We never see the younger princes; they are not even mentioned!

Quotes

Unknown Irish: “…spill more blood, so that the Crown retreats, and leaves Ireland forever!”

Margaret Thatcher: “We don’t count our chickens before they’re hatched, and we don’t count 10 Downing Street before it’s thatched.”

Margaret Thatcher: “I have found women in general not suitable for high office.”
Queen Elizabeth: “Oh really, why is that?”
Margaret Thatcher: “They become too emotional.”

Prince Charles: “You make a great show of being my ally in this family, but when the chips are down, you’re just a quisling.”

Thatcher: “There is only criminal murder.”

Prince Philip: “It’s irrelevant what I want or think. It’s only what matters to Dickie.”

Overall Rating

A simple episode that was beautifully done; the scenery is just gorgeous. Nevertheless, it did not capture me the way other episodes captured me. Perhaps the problem is that I already knew so much of the plot, and was dreading the explosion and the ill-fated meeting between Charles and Diana. Three out of four bulky, clip-on earrings.

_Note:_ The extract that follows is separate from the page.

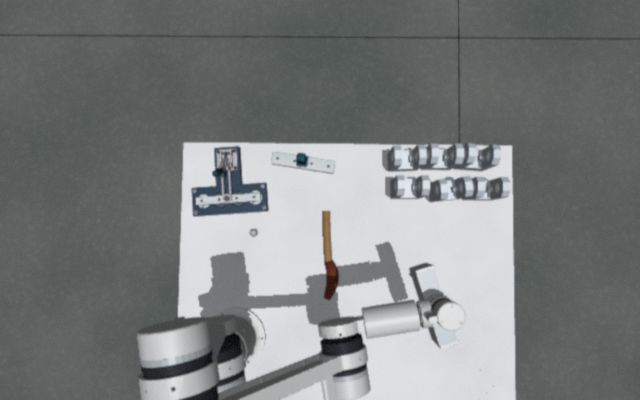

Victoria Grossack loves math, Greek mythology, Jane Austen and great storytelling in many forms.

2 comments:

  1. Victoria, an excellent review.

    I was also impressed with how they introduced Diana (dressed as a mad tree, hiding behind potted plants, and what that says about her) and Thatcher (drowning out the media report as she rehearsed her own off the cuff lines, and what that says about *her*).

    And I was a bit freaked at the multiple scenes of the royal family killing things -- fish, birds, lobster -- just as Mountbatten was being killed himself. An interesting way to stage that assassination.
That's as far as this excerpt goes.